Posts Tagged ‘railway’

Scars of the Burma railway trauma that never healed

October 17th, 2014

This week, the railway made the headlines after The Narrow Road to the Deep North, a moving novel by Richard Flanagan, the son of a Burma PoW, won the Man Booker Prize. Today marks the 71st anniversary of the line’s completion, in 1943, but every day is a milestone for Mr Seiker.

“It never leaves me,” says Mr Seiker, still remarkably lucid at 98. “In the early days, I had terrible nightmares – and I still have them.” The exhibits he has laid out on the dining table of his home in Worcester catalogue man’s inhumanity to man: his sketches that speak of brutality no words could capture, an iron spike from the original line to remind him of all the friends he lost.

At the end of the table lies the latest addition: a copy of his book about his wartime experience – in Mandarin. The book, Lest We Forget, which he first published in 1995, had sold well locally and online, and many readers have been moved to write to Mr Seiker. But it could hardly have been described as a publishing sensation. Until now.

The story began in January, when Mr Seiker saw a comment piece in this newspaper by the Chinese ambassador to the UK, Liu Xiaoming. He agreed with the argument – that Japan’s refusal to face up to its aggressive past posed a serious threat to world peace – and wrote to tell the ambassador so, expecting no reply.

Yet, within a week, the embassy’s press attaché was dispatched to Worcester. Not only did he bring a lengthy response from the ambassador, but he wanted permission to publish the correspondence in the Chinese media. By the end of the fortnight, Mr Seiker had been interviewed by two Chinese newspapers and a film crew was preparing a documentary about his experiences.

“There were taxis turning up all the time and camera wires all over the place,” says Mr Seiker, showing me a photograph of the attaché presenting his wife Liz with a bouquet of flowers.

Despite this flurry of interest, Mr Seiker was alive to the danger that he could be exploited by the Chinese regime. “I made it quite clear that the moment I even suspected that, I would kill it.

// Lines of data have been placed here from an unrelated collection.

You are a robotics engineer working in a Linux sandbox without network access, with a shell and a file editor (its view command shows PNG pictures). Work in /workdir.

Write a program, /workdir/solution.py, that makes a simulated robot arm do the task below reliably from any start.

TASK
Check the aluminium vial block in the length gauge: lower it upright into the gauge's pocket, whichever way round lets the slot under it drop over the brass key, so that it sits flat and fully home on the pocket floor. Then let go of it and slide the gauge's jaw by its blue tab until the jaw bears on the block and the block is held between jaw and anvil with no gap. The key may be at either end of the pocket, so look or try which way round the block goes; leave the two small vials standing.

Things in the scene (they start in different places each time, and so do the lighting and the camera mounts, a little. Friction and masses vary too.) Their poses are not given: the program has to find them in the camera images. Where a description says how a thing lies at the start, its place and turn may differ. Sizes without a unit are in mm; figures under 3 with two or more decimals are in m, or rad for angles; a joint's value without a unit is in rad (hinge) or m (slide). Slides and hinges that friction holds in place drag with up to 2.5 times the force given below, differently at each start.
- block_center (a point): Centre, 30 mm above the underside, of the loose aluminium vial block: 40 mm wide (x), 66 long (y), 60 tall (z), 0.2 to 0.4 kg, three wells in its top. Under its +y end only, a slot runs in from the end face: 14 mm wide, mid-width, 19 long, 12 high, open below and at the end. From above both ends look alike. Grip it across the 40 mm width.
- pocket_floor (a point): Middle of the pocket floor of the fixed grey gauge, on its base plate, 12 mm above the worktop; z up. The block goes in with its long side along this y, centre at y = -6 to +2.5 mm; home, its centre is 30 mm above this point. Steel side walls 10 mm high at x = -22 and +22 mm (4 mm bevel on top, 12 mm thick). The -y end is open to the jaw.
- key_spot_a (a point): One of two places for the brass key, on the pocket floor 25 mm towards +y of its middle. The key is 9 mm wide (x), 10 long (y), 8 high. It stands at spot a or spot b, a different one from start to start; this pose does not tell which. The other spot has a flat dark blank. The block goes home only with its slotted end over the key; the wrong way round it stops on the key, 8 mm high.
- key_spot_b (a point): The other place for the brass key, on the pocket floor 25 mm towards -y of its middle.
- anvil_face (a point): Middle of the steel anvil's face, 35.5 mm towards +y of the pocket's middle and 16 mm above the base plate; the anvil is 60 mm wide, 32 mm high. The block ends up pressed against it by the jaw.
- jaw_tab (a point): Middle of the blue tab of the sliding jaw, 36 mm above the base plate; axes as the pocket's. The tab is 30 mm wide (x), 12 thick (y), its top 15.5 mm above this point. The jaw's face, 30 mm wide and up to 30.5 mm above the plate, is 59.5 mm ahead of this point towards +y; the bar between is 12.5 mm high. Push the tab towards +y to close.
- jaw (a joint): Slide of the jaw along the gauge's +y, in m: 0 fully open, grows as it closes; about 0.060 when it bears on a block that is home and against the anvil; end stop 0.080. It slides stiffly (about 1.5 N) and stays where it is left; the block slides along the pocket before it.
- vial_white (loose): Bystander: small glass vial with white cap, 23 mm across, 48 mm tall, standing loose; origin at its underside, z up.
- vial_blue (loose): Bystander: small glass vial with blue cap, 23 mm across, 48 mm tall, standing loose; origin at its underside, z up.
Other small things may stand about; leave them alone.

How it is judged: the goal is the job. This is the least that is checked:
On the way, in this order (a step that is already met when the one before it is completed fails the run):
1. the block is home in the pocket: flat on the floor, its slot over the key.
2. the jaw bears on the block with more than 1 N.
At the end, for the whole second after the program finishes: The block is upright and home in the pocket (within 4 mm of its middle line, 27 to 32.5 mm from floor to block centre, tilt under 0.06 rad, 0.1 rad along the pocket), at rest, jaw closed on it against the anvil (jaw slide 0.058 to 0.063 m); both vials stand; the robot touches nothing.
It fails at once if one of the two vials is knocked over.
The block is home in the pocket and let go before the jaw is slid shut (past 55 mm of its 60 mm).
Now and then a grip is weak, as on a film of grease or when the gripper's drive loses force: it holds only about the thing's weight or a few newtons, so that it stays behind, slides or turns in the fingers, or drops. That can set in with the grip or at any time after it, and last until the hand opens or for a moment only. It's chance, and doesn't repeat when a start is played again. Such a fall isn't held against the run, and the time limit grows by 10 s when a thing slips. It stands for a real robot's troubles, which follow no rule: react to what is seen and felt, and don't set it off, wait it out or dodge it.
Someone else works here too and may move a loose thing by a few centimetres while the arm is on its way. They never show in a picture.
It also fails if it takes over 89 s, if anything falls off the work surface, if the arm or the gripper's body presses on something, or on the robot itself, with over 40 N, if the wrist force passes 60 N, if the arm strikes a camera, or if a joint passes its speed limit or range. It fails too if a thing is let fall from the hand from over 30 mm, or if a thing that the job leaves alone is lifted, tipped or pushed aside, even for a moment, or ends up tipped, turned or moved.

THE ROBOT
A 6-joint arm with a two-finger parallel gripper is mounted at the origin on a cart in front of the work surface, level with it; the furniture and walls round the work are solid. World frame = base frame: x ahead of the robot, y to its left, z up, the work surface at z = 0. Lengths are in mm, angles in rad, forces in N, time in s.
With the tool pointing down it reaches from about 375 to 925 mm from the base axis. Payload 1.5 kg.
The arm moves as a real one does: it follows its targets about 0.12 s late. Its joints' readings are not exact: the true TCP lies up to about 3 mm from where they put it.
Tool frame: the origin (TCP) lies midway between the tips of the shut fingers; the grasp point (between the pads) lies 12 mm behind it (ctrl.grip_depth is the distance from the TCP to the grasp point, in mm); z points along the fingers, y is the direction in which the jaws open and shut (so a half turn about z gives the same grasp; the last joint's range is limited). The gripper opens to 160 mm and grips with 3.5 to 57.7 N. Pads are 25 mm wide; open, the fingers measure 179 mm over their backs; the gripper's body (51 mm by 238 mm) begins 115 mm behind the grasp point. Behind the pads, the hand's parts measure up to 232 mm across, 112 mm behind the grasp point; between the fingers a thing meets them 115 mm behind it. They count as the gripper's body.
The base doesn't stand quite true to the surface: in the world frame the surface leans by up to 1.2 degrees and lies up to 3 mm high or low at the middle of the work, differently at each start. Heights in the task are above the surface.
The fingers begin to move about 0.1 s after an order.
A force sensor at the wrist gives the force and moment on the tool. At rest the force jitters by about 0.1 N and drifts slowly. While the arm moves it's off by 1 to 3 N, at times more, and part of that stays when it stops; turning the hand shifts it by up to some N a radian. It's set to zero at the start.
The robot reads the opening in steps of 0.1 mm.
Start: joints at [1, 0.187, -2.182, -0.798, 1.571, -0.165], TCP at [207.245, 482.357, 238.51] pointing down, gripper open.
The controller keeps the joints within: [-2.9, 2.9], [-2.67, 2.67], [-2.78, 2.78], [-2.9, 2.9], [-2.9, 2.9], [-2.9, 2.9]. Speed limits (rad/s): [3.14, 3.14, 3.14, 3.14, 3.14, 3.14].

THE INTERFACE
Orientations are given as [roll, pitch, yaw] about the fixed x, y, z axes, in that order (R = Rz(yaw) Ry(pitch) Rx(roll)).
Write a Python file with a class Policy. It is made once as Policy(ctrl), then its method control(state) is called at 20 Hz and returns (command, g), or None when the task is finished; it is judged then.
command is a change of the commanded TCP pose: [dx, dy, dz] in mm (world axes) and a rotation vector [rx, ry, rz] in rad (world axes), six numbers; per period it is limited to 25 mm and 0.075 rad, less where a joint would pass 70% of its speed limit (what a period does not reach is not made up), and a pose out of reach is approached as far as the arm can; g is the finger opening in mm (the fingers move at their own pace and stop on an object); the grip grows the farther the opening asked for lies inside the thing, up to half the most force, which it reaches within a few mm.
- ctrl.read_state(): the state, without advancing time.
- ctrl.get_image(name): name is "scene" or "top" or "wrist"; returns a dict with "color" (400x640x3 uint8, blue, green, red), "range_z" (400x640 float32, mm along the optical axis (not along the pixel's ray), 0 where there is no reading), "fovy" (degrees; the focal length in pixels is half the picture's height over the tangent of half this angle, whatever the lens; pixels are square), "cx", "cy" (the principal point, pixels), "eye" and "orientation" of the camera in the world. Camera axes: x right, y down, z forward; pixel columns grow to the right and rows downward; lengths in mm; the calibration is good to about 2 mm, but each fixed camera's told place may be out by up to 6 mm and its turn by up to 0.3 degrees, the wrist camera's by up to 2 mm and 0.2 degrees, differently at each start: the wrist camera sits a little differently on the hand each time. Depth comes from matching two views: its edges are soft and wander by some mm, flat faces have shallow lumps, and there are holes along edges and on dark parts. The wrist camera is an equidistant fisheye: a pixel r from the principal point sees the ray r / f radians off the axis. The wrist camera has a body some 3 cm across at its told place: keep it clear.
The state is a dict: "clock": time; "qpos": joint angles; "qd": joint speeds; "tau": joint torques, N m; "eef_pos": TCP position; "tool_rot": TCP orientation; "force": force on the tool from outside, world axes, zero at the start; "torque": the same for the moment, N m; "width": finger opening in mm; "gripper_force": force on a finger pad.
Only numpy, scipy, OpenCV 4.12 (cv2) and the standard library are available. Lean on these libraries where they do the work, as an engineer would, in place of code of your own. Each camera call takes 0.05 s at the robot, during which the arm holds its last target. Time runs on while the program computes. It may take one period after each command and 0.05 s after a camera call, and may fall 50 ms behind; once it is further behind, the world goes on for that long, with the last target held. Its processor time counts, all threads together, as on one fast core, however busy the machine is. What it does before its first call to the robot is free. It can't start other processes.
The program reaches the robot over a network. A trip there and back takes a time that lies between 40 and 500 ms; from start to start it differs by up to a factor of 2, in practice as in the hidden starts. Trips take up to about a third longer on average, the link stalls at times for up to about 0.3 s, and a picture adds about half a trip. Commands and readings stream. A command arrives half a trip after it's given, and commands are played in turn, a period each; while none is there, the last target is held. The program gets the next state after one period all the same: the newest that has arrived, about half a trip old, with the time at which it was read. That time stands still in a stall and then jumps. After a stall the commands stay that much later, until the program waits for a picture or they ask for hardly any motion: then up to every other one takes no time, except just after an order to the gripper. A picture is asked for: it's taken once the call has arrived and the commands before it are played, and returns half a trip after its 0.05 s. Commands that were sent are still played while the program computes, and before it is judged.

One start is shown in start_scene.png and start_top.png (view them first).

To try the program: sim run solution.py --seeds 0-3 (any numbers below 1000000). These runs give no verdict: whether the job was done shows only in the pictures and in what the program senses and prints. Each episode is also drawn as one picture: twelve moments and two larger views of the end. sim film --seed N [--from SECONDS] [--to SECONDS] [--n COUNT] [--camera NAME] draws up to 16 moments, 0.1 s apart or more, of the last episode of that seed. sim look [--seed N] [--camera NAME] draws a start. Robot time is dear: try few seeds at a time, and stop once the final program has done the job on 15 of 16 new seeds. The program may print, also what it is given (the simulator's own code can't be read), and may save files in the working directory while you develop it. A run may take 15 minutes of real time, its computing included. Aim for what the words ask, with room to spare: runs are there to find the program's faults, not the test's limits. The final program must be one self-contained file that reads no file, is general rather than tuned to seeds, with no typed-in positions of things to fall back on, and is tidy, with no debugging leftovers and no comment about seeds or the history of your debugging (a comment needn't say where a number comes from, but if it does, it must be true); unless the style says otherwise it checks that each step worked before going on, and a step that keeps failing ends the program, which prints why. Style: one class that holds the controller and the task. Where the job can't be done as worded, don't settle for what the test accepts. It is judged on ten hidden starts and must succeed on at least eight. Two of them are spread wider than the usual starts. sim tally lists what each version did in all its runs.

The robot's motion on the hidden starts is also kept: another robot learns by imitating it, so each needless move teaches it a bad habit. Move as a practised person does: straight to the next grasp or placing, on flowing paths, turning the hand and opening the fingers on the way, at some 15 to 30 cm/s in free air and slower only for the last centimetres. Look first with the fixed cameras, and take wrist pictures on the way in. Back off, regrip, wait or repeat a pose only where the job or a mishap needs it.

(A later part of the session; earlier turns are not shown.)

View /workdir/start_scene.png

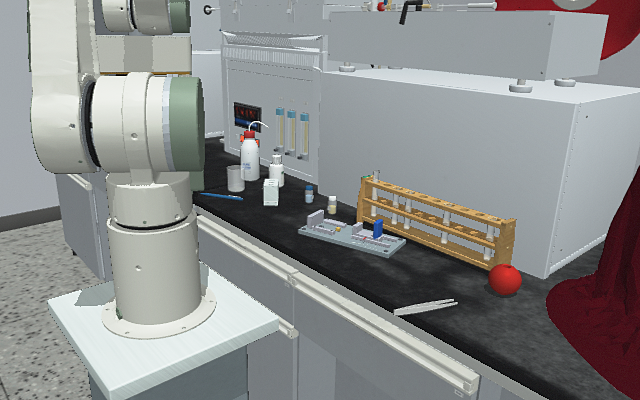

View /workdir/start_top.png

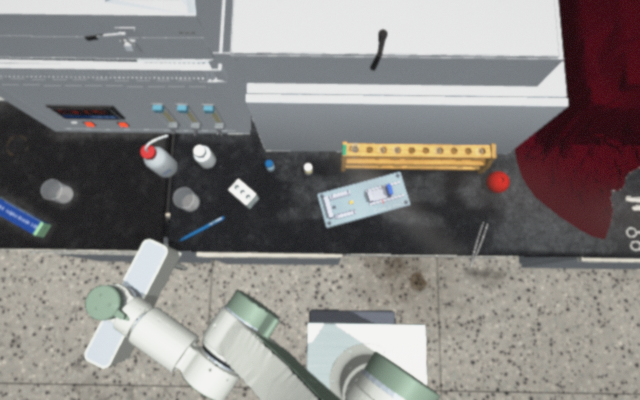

I put that in writing.” He was careful not to endorse China’s leaders in any of his appearances, but was happy to share his fears that Japan’s prime minister, Shinzo Abe, is risking conflict by flirting with militarism.

One of the sketches from Fred Seiker’s book, showing his condition before and after the PoW camp

Most of all, he was content that his memories of the war were reaching a wider audience. It is wider still now that the Mandarin translation of his book has been published by the People’s Publishing House. It was launched to great fanfare at the Beijing International Book Fair in August, when 3,000 copies were sold on the first day. A Chinese studio has even mooted a film.

“The whole thing is too ridiculous for words,” insists Mr Seiker. “I am just an ordinary bloke living in Worcester.”

Hardly. Born in Rotterdam in 1915, he followed his father, Frederick, into engineering, and was serving in the Dutch Merchant Navy when the war broke out. He was on the Indonesian island of Java when the Japanese invaded in 1942. Taken prisoner along with 18,000 other Dutchmen, he was forced to spend the next year building the railway, and almost two years after that never knowing when he would be free again.

Conditions were a kind of “hell on wheels”, he says. In one terrifying passage of his book, he remembers how Japanese guards left the men to die when cholera broke out in camp. Those who were not afflicted were forced to burn the remains of their fallen comrades. “Death becomes acceptable as a routine,” he wrote. “Words cannot describe the horror of the dying – and the living.”

And yet, incredibly, he claims the experience was a “privilege”. He has, he agrees, “experienced the most degrading behaviour by one human being to another”. But he has also felt the power of the “unconquerable spirit of civilised man”.

“I have seen humanity at its very best and at the same time at its nadir. You were in a situation where you would die for your mates and they would die for you. Some statement, isn’t it? But, believe me, at the time, it was true.”

Fred Seiker now, at his home in Worcester

His ordeal eventually ended when the men realised their guards had left, a few days after American airmen dropped the first of the two atom bombs that forced Japan to surrender. “I just stood there, tears running down my face, being free again.”

He moved to Grays, in Essex, to marry Edna, whom he had met before the war. The marriage gave him a daughter, but it was not happy. Like many Burma veterans, he struggled to reconcile his memories with civilian life. After one bad experience, when he felt his stories of the war were not believed by friends, he never spoke of his time in Burma. Trying to cope with such awful memories alone affected him badly, and he now says he became a “bastard”, “snarling at the slightest thing”.

His marriage fell apart, but when he met Liz, she slowly “got me out of a terrible state”. It took decades, but by 1995, the 50th anniversary of the war’s conclusion, he was ready to speak of his experiences. “I know what life means, so small things mean a lot,” he explains. “You never live until you have almost died.”